We've never covered the concept of Manifest Destiny here before, although we've covered some of the latter stages of the exercise of it. We probably should have, as we've mentioned the Indian Wars fairly frequently, which are tied to it. Having said all of that, it's worth nothing that there was never a time at which the concept had anywhere near universal American approval, and it was often hotly contested.
Manifest Destiny had its origins to some degree in the earliest history of the Republic, but less than is sometimes imagined. The term itself was coined in 1845 in an editorial by later Confederate propagandist John L. O'Sullivan, although an earlier editorial by the adventersome Jane Cazneau entitled Annexation is credited by some with being the first work backing it. That advocated for the annexation of Cuba and was penned about the same time. O'Sullivan had used the term "divine destiny" as early as 1839. O'Sullivan entered the scene advocating for the annexation of Texas, and then in an editorial about the Oregon Boundary Dispute wrote:
And that claim is by the right of our manifest destiny to overspread and to possess the whole of the continent which Providence has given us for the development of the great experiment of liberty and federated self-government entrusted to us.
The entire concept is patently absurd, but it had a strong pull on people as an excuse for aggressive expanding. God, the concept holds, made the United States unique and it the country was charged with a divine mission that included expanding its territorial control. It had opposition right from the beginning. None other than U.S. Grant stated:
I was bitterly opposed to the measure [to annex Texas], and to this day regard the war [with Mexico] which resulted as one of the most unjust ever waged by a stronger against a weaker nation. It was an instance of a republic following the bad example of European monarchies, in not considering justice in their desire to acquire additional territory... The Southern rebellion was largely the outgrowth of the Mexican war. Nations, like individuals, are punished for their transgressions. We got our punishment in the most sanguinary and expensive war of modern times.

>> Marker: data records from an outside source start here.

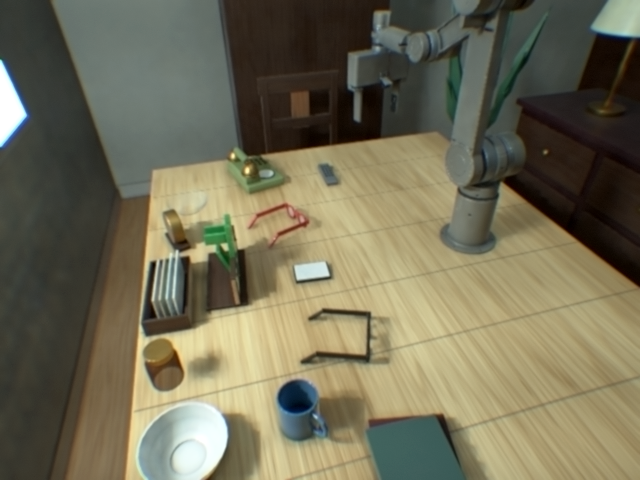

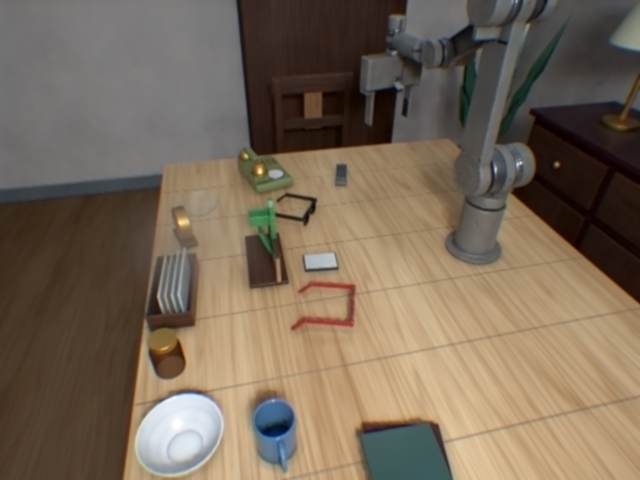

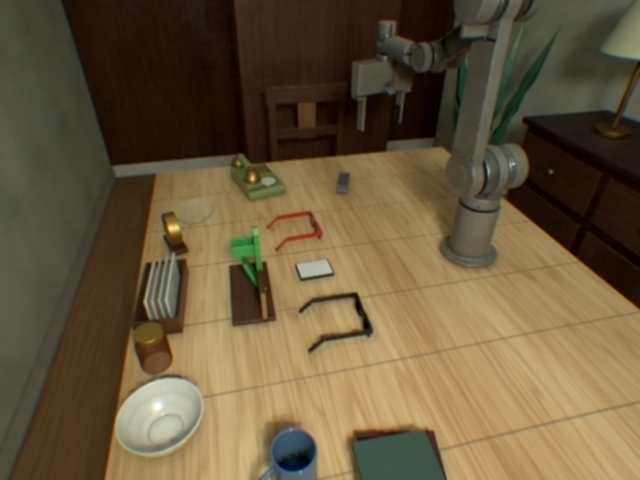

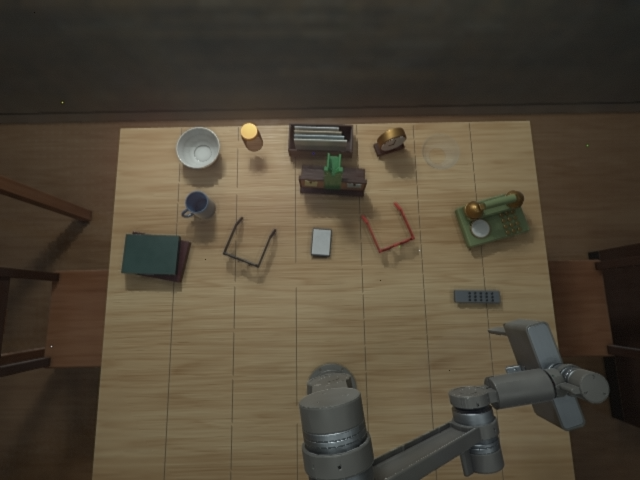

An obvious problem with the concept is that once the United States reached the Pacific, the expansion should have been over. It was used to justify everything about the worst of American expansionism up until that point. Thomas Jefferson had seen the acquisition of Louisiana as a 1,000 year long preservation of agrarianism, but everything the country could do to exploit the West and its resources started nearly immediately. The expansion not only left room for yeoman farmers to expand into, the country forces the native inhabitants into reservations and began destructive extraction of minerals nearly immediately. The mixed legacy of expansion can be seen in contemporary illustrations, such as the often seen painting Manifest Destiny, showing a barely clad angelic woman pointing the way west, while in the shadows a Native American family (with fully topless Indian women) look back as they're pushed off the land. Wyoming's state seal has a cowboy and a miner. Colorado's features mountains and a the phrase, Nil sine Numine, Nothing without Providence.
By the time the Frontier closed in 1890, the entire concept was really losing its appeal. The Battle of Wounded Knee that same year raised questions about the morality of Western Expansion in a new bloody way, although the questions has always been there. A sort of national angst set in with nowhere to expand to. That soon found the concepts old backers urging war with Spain.
Supposedly the Spanish American War was over Cuban freedoms and dissatisfaction over Spain's reaction to the explosion on the USS Maine. In reality, McKinley was forced into it, or at least ended up going along, as it looked like the US could grab Cuba and add it as a new territory. Opposition in Congress, however, . . . which affords us a roadmap now, statutorily kept that from happening.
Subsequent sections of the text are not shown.